Book Description

FIRST EDITION, INSCRIBED BY AUTHOR. 8vo, title page printed in red and black. Original green linen, paper label to spine, lettered in black, ruled in red. Gently rubbed, traces of paper label and a few marks to upper board. Edges foxed and browned. Endpapers heavily and unevenly browned, a few chips (former insect damage?), Anthony Charles Thomas’ illustrated ex libris to front pastedown, inscribed by Ellis in sepia pen to ffep: “Harry Edmunds, from EMO Ellis, Xmas 1908”. Foxed, else, clean and tidy. JiscLHD locates four copies only (BL, Bodleian, CambridgeUL & NLS). Unusual.
Dealer Notes
A robust, inscribed copy of the “considerably revised and in parts rewritten” and re-titled 1907 edition of Edith Ellis’ most popular, protean and (inadvertently) persecuted novel about free love and female desire, set in Cornwall, with a pleasing Cornish provenance: from the collection of Charles Thomas (1928–2016), the eminent British historian and archaeologist, who was Professor of Cornish Studies at Exeter University.

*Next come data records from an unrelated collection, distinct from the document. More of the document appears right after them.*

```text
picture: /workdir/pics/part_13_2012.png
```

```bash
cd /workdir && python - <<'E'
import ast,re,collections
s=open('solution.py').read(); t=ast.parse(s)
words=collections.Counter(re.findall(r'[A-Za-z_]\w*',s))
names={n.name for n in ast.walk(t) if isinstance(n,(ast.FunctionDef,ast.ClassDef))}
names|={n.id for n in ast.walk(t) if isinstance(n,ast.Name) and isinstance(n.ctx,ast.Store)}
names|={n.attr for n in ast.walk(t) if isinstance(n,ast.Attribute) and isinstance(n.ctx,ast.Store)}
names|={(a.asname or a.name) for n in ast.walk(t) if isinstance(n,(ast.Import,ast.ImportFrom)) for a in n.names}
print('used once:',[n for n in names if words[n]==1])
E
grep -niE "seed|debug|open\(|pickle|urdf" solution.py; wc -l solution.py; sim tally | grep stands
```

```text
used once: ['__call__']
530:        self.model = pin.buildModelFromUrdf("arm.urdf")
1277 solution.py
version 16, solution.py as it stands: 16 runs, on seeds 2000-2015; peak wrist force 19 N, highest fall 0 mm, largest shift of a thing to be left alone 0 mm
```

In its original iteration as Seaweed (1898), Ellis’ first novel – her own “sex bomb,” as she discussed it in a letter to her friend Edward Carpenter – was accidentally swept up in the furore and subsequent censorship for obscenity of her husband Havelock Ellis’ Sexual Inversion (1897) and suppressed. The trial, and the potential for exposure as a queer woman, deeply affected Edith Ellis, who had provided ‘Case XXXVI.—Miss H., aged 30’ for her husband’s book.
Seaweed, and Kit’s Woman, are also significant for their subject matter, “which in many ways anticipates, and quite possibly inspired, D.H. Lawrence’s Lady Chatterley’s Lover, another famously censored and suppressed book” (Wallace, 2008). Following her 1907 revisions, which toned down Kit’s coarseness and removed a number of “erotically charged passages,” Ellis would revise it again for the American market as Steve’s Woman, “eliminating much of the Cornish dialect”; it also had a theatrical iteration as “a four-act play that received a special performance at the Court Theatre with Beryl Faber playing the leading role” (ibid). Finally, a popular, paperback edition of Kit’s Woman was published posthumously in 1916, possibly to help clear the debts Ellis had left.
Edith Mary Oldham Ellis (née Lees; 1861–1916), known professionally as Mrs Havelock Ellis, was an author and lecturer embedded in the overlapping progressive circles of fin de siècle England. A ‘New Woman’, she was a feminist and socialist, a one-time vegetarian and an advocate of eugenics, as well as, briefly, secretary of The Fellowship of the New Life (a precursor to the Fabian Society). Ellis was gregarious and well-networked across radical groups, publishing and lecturing in the UK and US, but with strong ties to Cornwall, where she farmed and made her home (the Ellises sought a different conjugal formation based on shared values and comradeship rather than sexual attraction; they had separate incomes and residences). Ellis bought a number of cottages at Carbis Bay and renovated them for tenants, alongside keeping animals on a free hold. As well as an invert, she described herself as: “a farmer, lodging-house keeper, novelist, dramatist, and observer.”
Jo-Ann Wallace (2008) ‘The Very First Lady Chatterley? Mrs. Havelock Ellis’s Seaweed,’ English Literature in Transition, 1880-1920, 51: 2, pp. 123-137.
Author ELLIS, Mrs Havelock [née LEES, Edith Mary Oldham]; [THOMAS, Antony Charles].
Date 1907
Publisher London: Alston Rivers, Ltd.